By Daniel Niyongabo
NAIROBI, KENYA – The Bill & Melinda Gates Foundation has announced its largest ever commitment to women’s health research, pledging US$2.5 billion to combat what it describes as “needless suffering” and significantly improve health outcomes for women, particularly across Africa and other low- and middle-income countries.
The substantial funding aims to support over 40 innovations in chronically underfunded areas of women’s health. Bill Gates, co-chair of the foundation, underscored the critical link between the health of women and global economic prosperity. “Investing in women’s health has a lasting impact across generations,” Gates stated, emphasizing that “too many women still die from preventable causes or live in poor health,” a reality he insists must change.
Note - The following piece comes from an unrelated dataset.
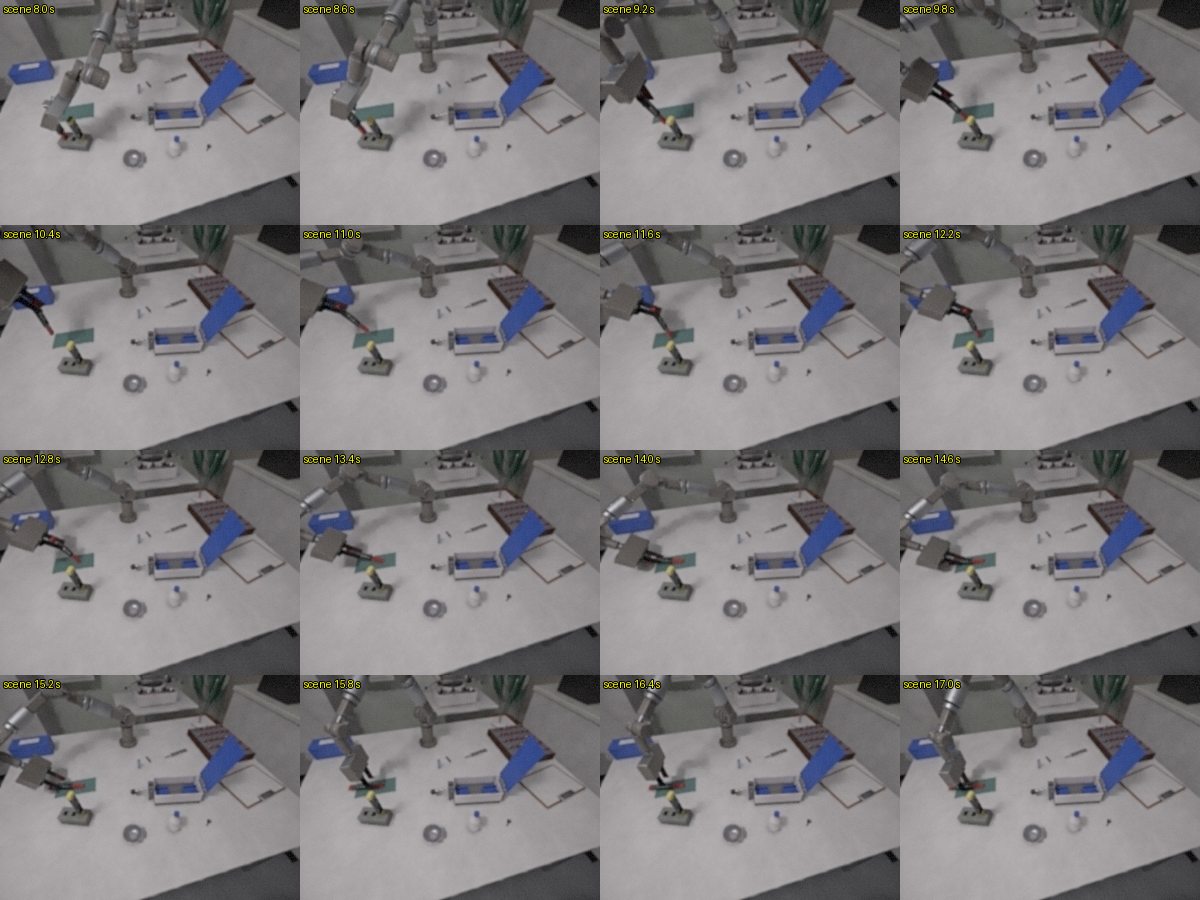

The foundation’s funding will target five high-impact areas crucial for women’s lifespan: obstetric care and maternal immunization, maternal health and nutrition, gynecological and menstrual health, contraceptive innovation, and sexually transmitted infections. These priorities were identified through a combination of data, evidence, and direct insights gleaned from women in the affected regions themselves regarding their needs and preferences.
The announcement was met with strong endorsement from African health experts, who highlighted the continent’s disproportionate burden of women’s health challenges.
Professor Moses Obimbo Madadi, a Professor of Anatomy and Medical Physiology at the University of Nairobi, stressed the urgency of the new funding for African nations. “Sub-Saharan Africa, which accounts for a quarter of global births, accounted for more than 50% of women’s health-related challenges, including maternal mortality and associated morbidities,” Madadi explained. He revealed that in 2023 alone, approximately 182,000 women globally were lost due to pregnancy-related complications, with excessive bleeding after childbirth (postpartum hemorrhage) contributing to about 40% of these deaths.
Madadi, a recipient of the Gates Foundation’s Calestous Juma (CJ) Science Leadership Fellowship, praised the initiative. He is set to lead a coalition of researchers developing tools to study the “vaginal microbiome and metabolites” during pregnancy to identify interventions that can improve pregnancy outcomes in Kenya.
“We know that women’s health issues, especially where we come from, the low and middle-income countries, is really facing a staggering crisis,” Madadi said, pointing out that challenges span from adolescence through motherhood to menopause. He also highlighted neglected tropical diseases, non-communicable diseases like hypertension and gestational diabetes, gender-based violence, and harmful traditional practices as significant, yet often underfunded, threats to women’s health in the region. Preeclampsia, or hypertension during pregnancy, for instance, accounts for about 20% of maternal mortality in the region, despite being manageable with early diagnosis and treatment.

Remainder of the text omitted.